GYL v Republic [2025] KECA 1339 (KLR) | Defilement Of A Child | Esheria

GYL v Republic [2025] KECA 1339 (KLR)

Full Case Text

GYL v Republic (Criminal Appeal E041 of 2023) [2025] KECA 1339 (KLR) (18 July 2025) (Judgment)

Neutral citation: [2025] KECA 1339 (KLR)

Republic of Kenya

In the Court of Appeal at Malindi

Criminal Appeal E041 of 2023

SG Kairu, AK Murgor & KI Laibuta, JJA

July 18, 2025

Between

GYL

Appellant

and

Republic

Respondent

(Being an appeal from the Judgment of the High Court of Kenya at Garsen (S. M. Githinji, J.) delivered on 13th February 2023 in HCCRA No. E004 of 2021)

Judgment

1. This is a second appeal from the judgment of the High Court of Kenya at Garsen (S. M. Githinji, J.) dated 13th February 2023 in Criminal Appeal No. E004 of 2021 in which the learned Judge upheld the judgment of the Principal Magistrate’s Court at Lamu (T. A. Sitati, PM) dated 4th February 2021 in Criminal Case No. 168 of 2016.

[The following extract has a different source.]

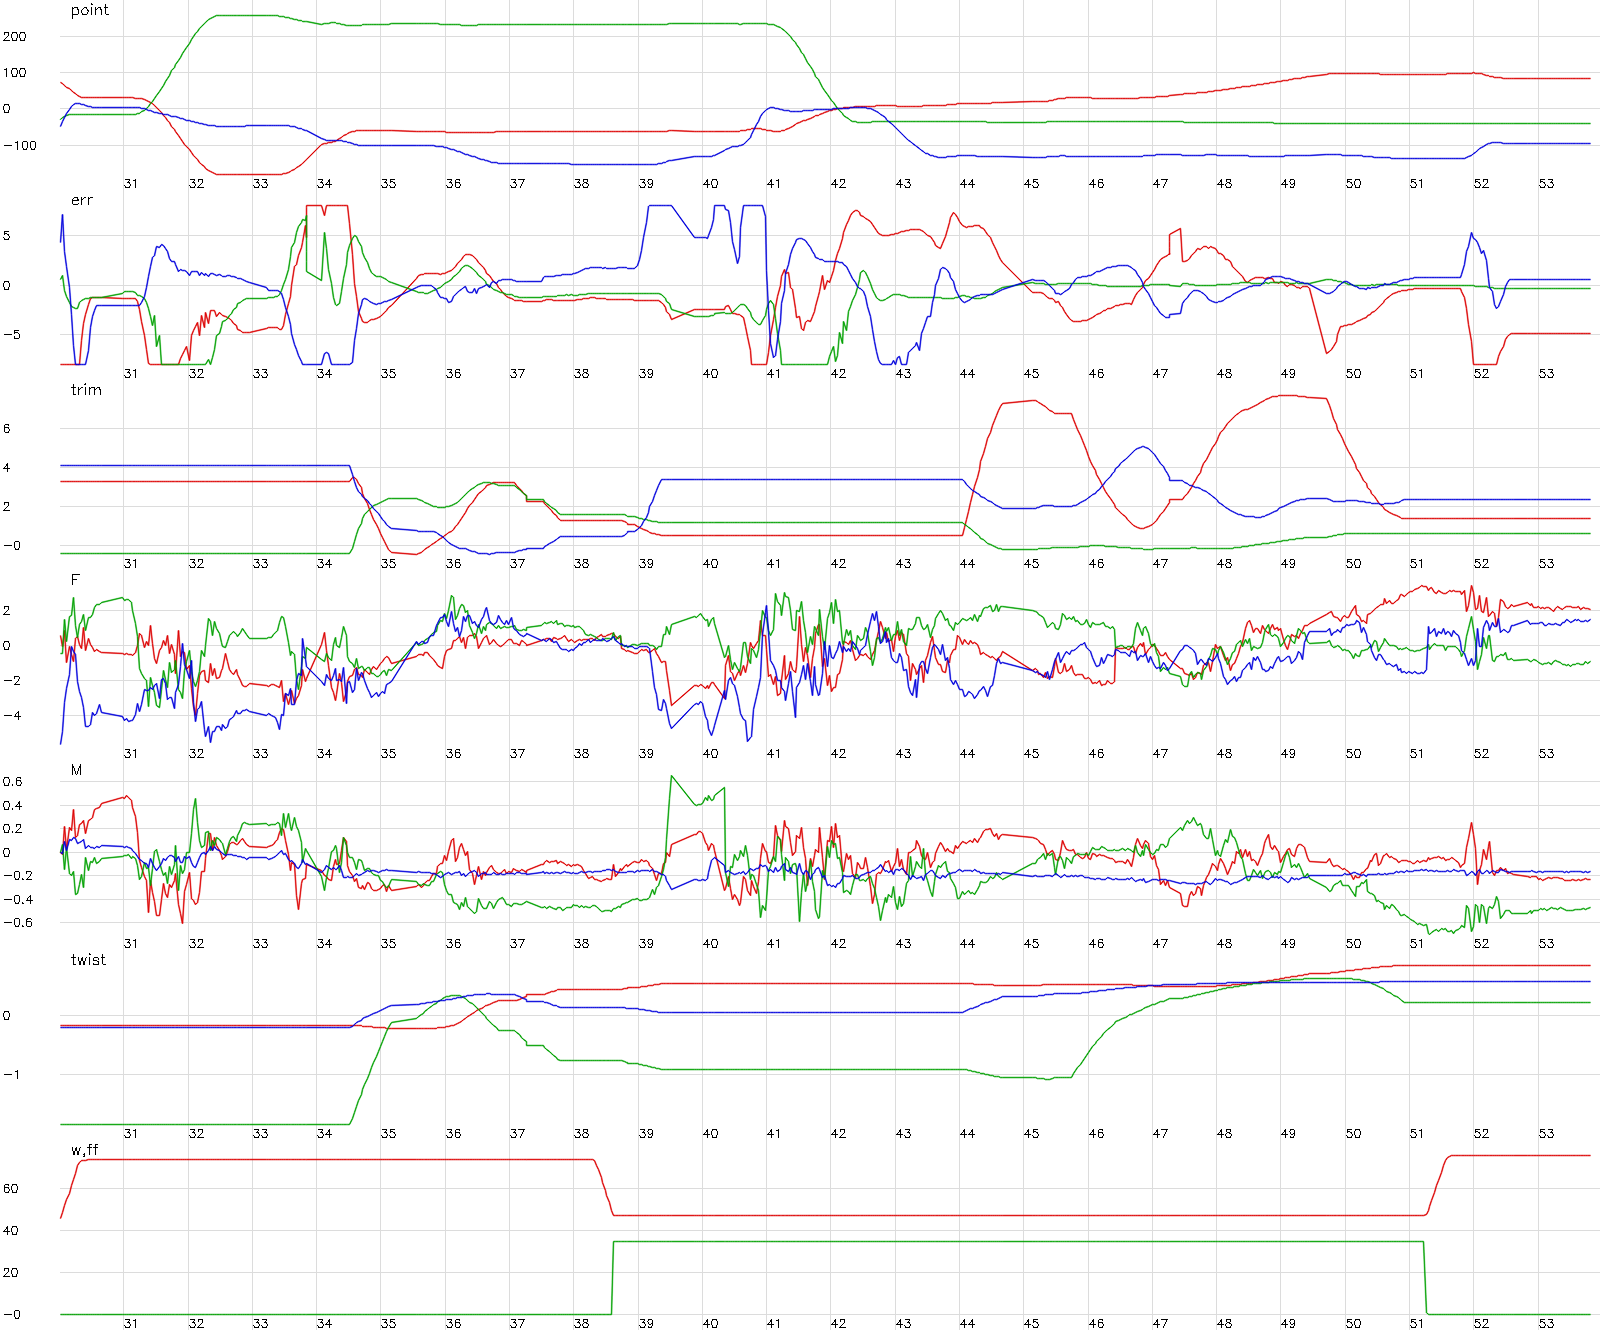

2. The brief background of the instant appeal is that the appellant was charged and convicted of the offence of defilement contrary to section 8(1) and (2) of the Sexual Offences Act and sentenced to life imprisonment. The particulars of the offence were that, on 25th March 2016 at [Particulars Withheld], Lamu West Sub-County within Lamu County, the appellant intentionally and unlawfully caused his penis to penetrate the vagina of DK, a child aged 8 years.

3. In addition, the appellant faced the alternative charge of committing an indecent act with a child contrary to section 11(1) of the Act. The particulars of the alternative charge were that, on the date and at the place aforesaid, the appellant intentionally and unlawfully touched the vagina of DK, a child aged 8 years contrary to section 11(1) of the Act.

4. The appellant denied the charges whereupon the trial proceeded with the prosecution calling five (5) witnesses, including the complainant. It is noteworthy that the trial proceeded to conclusion, conviction and sentence, whereupon the appellant moved to the High Court and, subsequently, to this Court on 2nd appeal on the ground that he was not given the opportunity to cross-examine the complainant. Consequently, this Court set aside the conviction and sentence and ordered a retrial, which proceeded, leading up to the instant appeal.

5. At the retrial, the complainant (PW1) gave an unsworn statement after a voire dire examination and testified that, on the material day, she had been left at home on her own after her mother, LGK (PW2), left for the market to sell eggs; that the appellant, whom she knew well as the one who made and sold Mandazi near her home, came into their home and carried her into a nearby bush; that the appellant inserted his penis into her vagina; that she felt pain and cried; that, after the appellant was done, he set her free; that she went back home and informed one Musimi what had happened; that Musimi called on PW2 who examined her and discovered that she was bleeding from her vaginal region; and that she was thereafter taken to Hospital for treatment after the appellant was arrested.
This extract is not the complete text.